Salmon

Salmon

We used Salmon for quantifying transcript abundances from RNA-seq data. Salmon performs both mapping and quantification of RNA-seq reads using a quasi-mapping approach. Instead of performing detailed base-by-base alignments as in traditional mapping, quasi-mapping matches k-mers (short, fixed-length substrings) from the reads to the indexed transcriptome. Once k-mers are matched, reads are assigned to transcripts probabilistically. The likelihood of a read originating from a particular transcript is calculated based on the number of matching k-mers and their distribution. Hence, a read can be fractionally assigned to multiple transcripts taking into account read ambiguity, sequencing errors, and biases inherent in the RNA-seq data; rather than forcing a binary single exact match.
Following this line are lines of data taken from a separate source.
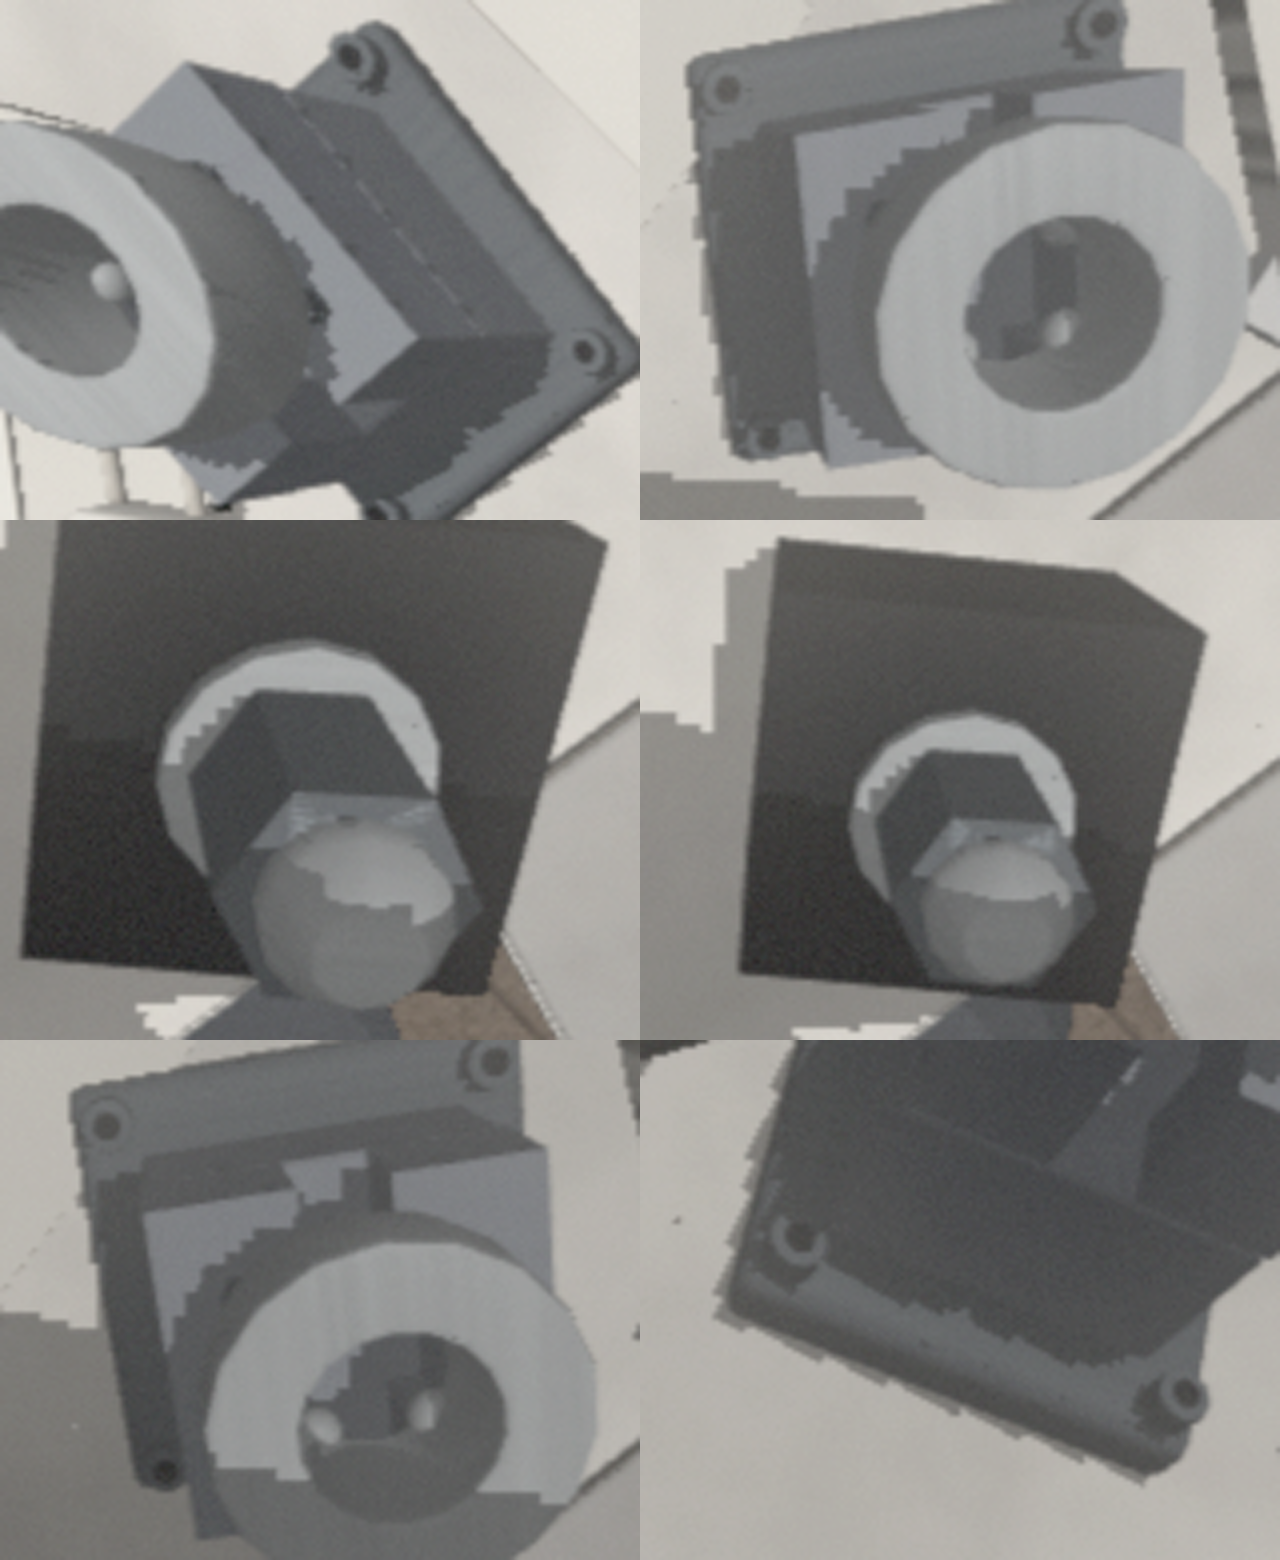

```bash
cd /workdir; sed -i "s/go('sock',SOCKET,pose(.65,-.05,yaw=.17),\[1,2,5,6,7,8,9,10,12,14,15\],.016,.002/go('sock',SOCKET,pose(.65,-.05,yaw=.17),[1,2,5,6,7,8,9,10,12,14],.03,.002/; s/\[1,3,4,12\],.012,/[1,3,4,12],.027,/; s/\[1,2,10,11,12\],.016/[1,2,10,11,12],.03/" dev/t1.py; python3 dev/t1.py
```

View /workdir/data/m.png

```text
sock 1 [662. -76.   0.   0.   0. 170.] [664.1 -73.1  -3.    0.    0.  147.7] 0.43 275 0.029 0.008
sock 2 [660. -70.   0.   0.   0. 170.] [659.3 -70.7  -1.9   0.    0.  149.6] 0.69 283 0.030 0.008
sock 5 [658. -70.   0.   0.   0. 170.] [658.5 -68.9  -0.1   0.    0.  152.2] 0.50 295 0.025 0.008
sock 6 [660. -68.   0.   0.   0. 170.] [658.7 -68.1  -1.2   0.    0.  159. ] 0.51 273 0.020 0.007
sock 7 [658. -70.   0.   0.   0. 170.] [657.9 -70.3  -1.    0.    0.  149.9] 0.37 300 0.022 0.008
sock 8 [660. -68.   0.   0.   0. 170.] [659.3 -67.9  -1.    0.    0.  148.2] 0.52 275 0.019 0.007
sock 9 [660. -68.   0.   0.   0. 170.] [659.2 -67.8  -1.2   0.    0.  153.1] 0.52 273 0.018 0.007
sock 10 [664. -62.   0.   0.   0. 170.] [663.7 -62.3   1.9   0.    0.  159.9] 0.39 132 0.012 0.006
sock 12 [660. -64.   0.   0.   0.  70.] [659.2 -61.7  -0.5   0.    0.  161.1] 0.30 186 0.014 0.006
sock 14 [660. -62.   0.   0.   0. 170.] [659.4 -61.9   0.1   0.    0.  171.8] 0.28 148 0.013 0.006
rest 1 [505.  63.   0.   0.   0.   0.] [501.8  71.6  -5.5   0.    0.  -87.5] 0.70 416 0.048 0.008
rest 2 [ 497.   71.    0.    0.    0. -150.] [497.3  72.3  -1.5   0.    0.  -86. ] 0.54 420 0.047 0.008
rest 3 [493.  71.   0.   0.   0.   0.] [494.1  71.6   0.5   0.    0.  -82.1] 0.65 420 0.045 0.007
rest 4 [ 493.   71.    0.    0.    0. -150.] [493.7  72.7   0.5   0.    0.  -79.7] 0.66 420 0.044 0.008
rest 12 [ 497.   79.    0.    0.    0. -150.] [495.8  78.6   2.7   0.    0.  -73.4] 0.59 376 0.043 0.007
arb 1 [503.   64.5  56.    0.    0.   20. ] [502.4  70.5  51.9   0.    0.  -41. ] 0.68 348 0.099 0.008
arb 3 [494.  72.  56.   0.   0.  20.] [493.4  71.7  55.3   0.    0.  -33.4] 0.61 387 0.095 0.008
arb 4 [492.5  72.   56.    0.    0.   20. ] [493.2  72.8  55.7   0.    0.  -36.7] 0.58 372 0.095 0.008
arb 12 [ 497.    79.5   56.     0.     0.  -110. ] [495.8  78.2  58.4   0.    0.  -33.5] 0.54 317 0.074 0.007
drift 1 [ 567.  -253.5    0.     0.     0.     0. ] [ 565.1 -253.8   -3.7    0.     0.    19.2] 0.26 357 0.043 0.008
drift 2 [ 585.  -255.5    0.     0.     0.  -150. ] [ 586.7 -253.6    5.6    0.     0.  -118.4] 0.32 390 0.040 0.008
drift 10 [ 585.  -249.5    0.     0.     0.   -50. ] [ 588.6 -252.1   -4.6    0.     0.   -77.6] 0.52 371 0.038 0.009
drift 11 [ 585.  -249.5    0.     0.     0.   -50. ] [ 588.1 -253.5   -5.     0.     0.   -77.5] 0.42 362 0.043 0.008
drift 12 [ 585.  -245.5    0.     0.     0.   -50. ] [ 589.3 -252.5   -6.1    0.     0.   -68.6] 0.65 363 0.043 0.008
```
Creating an environment for salmon

mamba create -n env_salmon
mamba activate env_salmon

Installing salmon

mamba install -c bioconda salmon

Indexing the Reference Genome and Transcriptome

When mapping RNA-seq reads, sometimes reads may map to similar or repetitive sequences in the genome that are not actual transcripts. This can lead to incorrect mapping and quantification. To improve mapping accuracy, we can create a combined reference (gentrome) that includes both the transcriptome and the genome, and use a decoy file to help salmon identify and ignore non-specific mappings. False positives can be reduced because the decoy list contains sequences from the genome that are similar to the transcript sequences but are not part of the actual transcriptome. These decoys help salmon ignore reads that could incorrectly map to the transcriptome due to sequence similarity. Also, including the genome can help distinguish reads that come from repetitive regions of the genome and reads that map to multiple similar transcripts.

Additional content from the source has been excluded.